Friday’s show from Thackerville, Okla., did 314,000 viewers, the highest for the promotion since a July 12 show that did 325,000 viewers for a Julia Budd women’s featherweight title defense against Olga Rubin.
Lawal, 38, a former Strikeforce light heavyweight champion, and one of Bellator’s signature stars during his seven-year run with the promotion, had retired after a loss to Jiri Prochazka on April 21 in Yokohama, Japan. That fight was to determine the first Rizin light heavyweight champion. Lawal had knocked out Prochzaka in 2015 to win the Rizin heavyweight Grand Prix tournament on New Year’s Eve at the Saitama Super Arena. Lawal had started his career in Japan in 2008 with the Sengoku promotion and appeared several times with Japan during his Bellator career as part of Bellator’s working agreement with Rizin.
But he decided to do one last fight, on Friday night, with Andrew Kapel, since the show was in Oklahoma. Lawal had wrestled in college at both Central Oklahoma, where he won the 2002 Division II national championship, and at Oklahoma State, where he placed third at the 2003 Division I Nationals at 197 pounds. Before going into MMA, Lawal was the national free style champion at 185 pounds in 2005, 2006 and 2008.
It didn’t go well, as Lawal was knocked out in an early exchange at 1:22, his fourth straight defeat, to end his career with a 21-10 record with one no-contest. Lawal said he would continue to coach at ATT, and also debuted the next day with Major League Wrestling, a pro wrestling promotion. Lawal had wrestled for Impact Wrestling in the past and was scouted by industry-leader WWE before the start of his MMA career and was close to signing when WWE wrestler Shad Gaspard told him that he could always do pro wrestling, but he would regret it later if he didn’t give MMA a shot first.
Lawal was one of the top light heavyweights in the game until a horrifying staph infection led to multiple knee surgeries and threatened his career.
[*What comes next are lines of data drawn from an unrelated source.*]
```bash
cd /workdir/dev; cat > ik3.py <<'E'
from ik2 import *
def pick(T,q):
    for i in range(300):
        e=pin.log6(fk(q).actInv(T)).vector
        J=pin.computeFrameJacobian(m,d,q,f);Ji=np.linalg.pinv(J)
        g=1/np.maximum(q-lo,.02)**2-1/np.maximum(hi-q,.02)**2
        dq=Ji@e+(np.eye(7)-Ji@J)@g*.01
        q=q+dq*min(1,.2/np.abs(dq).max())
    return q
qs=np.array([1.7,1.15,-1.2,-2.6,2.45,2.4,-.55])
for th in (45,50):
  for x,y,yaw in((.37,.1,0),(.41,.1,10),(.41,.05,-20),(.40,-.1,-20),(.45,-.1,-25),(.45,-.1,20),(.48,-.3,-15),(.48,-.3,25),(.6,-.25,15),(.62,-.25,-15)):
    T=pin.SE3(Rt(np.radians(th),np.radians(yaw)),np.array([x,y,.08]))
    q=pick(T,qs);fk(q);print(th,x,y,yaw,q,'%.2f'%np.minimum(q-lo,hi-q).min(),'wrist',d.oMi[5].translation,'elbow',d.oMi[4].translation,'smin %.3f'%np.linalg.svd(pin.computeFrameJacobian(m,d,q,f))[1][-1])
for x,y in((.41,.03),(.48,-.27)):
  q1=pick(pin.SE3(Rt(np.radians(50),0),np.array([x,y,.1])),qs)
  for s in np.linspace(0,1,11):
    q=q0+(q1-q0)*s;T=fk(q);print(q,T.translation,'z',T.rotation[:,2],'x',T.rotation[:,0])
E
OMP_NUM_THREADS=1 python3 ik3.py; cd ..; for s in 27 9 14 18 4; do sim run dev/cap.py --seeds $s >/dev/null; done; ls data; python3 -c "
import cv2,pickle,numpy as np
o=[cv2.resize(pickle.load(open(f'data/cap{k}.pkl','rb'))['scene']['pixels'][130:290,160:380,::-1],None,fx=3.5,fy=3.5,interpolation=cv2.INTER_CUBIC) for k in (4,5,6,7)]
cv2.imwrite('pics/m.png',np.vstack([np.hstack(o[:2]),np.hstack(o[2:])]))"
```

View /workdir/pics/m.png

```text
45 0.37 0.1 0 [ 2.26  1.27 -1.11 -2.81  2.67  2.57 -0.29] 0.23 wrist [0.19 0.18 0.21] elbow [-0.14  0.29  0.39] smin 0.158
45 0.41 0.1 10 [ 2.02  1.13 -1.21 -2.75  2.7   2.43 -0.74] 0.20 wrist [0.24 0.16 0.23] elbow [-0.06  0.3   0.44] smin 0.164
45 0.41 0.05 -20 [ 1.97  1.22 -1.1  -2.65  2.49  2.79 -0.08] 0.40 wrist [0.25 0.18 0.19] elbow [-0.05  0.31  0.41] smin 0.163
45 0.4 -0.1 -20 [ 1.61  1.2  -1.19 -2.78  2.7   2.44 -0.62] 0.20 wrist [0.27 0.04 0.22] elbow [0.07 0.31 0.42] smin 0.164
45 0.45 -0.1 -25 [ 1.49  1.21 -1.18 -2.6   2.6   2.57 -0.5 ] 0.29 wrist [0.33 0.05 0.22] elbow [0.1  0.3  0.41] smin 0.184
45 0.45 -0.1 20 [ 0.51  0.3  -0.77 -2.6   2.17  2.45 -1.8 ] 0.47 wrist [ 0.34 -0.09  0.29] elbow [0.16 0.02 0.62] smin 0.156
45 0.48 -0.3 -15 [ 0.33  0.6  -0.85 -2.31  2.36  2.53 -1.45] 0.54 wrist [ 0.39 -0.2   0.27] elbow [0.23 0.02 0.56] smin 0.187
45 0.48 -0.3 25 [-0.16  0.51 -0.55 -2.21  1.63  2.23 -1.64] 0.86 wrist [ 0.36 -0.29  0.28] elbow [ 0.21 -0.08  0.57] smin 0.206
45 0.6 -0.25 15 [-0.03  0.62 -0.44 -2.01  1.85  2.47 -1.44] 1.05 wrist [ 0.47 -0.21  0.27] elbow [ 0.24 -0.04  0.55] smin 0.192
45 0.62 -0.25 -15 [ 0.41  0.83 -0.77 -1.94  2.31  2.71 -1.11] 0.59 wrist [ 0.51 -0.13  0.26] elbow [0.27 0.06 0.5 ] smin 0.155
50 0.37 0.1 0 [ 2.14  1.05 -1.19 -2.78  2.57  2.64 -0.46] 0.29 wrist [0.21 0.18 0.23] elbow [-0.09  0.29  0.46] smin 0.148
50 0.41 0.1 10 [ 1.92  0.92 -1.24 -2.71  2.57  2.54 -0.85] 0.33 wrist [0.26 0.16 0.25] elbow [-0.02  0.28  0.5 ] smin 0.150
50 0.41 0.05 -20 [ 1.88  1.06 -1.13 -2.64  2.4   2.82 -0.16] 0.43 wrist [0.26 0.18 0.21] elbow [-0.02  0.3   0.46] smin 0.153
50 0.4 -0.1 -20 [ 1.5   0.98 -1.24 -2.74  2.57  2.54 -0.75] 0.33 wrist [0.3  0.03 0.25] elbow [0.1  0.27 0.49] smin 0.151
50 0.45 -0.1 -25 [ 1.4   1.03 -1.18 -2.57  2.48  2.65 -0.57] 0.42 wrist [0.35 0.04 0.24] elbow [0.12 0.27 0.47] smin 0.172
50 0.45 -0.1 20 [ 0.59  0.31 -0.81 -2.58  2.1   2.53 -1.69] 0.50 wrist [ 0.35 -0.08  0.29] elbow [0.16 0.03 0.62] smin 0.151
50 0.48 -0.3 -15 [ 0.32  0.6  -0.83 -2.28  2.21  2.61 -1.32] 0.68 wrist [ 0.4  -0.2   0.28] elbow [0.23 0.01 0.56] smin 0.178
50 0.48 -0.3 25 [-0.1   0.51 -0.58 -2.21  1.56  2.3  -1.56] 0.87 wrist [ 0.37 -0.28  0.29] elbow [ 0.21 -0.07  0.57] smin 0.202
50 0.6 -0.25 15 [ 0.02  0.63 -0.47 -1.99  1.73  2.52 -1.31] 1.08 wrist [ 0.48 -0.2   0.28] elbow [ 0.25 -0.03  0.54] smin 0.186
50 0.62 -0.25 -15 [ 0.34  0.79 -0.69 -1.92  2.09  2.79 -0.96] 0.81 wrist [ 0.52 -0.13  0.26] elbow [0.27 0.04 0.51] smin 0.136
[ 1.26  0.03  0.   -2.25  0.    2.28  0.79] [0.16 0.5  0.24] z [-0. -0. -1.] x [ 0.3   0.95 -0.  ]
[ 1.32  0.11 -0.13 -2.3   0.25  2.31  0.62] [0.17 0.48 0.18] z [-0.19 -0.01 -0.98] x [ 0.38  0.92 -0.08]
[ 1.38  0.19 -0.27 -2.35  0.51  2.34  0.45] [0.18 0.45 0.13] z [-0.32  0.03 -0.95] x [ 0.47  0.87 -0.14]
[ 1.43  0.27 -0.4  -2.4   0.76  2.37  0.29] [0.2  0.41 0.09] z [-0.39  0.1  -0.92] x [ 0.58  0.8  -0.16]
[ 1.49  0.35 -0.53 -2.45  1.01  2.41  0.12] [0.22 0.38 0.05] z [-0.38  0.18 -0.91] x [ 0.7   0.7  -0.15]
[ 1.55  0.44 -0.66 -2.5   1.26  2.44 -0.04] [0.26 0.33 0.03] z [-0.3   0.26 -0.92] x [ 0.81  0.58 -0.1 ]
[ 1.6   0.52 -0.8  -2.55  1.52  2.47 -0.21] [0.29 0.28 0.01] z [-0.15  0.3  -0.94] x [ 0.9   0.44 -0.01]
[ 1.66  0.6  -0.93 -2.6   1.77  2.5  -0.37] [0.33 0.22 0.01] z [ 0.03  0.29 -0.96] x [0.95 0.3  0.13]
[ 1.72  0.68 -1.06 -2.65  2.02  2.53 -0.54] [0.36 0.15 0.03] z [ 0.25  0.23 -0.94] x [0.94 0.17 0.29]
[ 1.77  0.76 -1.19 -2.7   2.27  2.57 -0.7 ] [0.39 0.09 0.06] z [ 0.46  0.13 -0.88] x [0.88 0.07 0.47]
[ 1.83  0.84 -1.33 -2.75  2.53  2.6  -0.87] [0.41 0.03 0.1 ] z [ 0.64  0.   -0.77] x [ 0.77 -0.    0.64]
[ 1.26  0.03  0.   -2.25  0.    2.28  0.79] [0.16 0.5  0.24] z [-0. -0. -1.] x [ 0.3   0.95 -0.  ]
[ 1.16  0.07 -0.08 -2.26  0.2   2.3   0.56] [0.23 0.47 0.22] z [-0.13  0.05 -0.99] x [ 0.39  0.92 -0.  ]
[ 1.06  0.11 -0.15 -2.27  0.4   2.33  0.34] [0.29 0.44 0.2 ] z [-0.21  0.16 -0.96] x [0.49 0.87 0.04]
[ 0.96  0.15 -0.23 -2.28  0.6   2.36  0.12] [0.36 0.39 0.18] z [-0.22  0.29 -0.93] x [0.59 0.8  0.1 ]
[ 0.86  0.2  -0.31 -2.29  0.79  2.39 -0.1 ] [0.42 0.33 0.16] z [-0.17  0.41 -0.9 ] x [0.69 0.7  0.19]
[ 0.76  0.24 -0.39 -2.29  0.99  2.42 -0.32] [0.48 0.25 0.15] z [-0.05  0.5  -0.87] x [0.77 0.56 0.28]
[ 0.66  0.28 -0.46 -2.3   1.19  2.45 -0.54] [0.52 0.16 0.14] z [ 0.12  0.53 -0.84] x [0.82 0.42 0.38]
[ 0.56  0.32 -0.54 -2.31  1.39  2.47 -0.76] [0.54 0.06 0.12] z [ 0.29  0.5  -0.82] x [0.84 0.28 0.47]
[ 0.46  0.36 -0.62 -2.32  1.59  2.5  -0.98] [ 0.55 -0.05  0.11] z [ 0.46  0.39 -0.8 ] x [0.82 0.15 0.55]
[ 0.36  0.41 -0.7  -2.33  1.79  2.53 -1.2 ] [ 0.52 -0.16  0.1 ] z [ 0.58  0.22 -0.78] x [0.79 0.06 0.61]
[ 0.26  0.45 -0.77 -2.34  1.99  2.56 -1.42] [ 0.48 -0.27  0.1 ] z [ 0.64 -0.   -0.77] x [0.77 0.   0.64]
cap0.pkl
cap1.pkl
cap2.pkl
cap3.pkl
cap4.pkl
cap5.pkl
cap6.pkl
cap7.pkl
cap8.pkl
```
He came back and still competed at a high level, but his wrestling game wasn’t the same after the surgeries.
John Slater defeated Costello van Steenis via decision in Friday’s main event, on a show that also included former UFC ranked bantamweight Leslie Smith losing to Arlene Blencowe.
Bellator had strong Friday night sports competition including WWE Smackdown (2,610,000 viewers), NBA on ESPN (825,000 viewers), College Football on ESPN 2 (787,000) and College Football on FS 1 (648,000 viewers).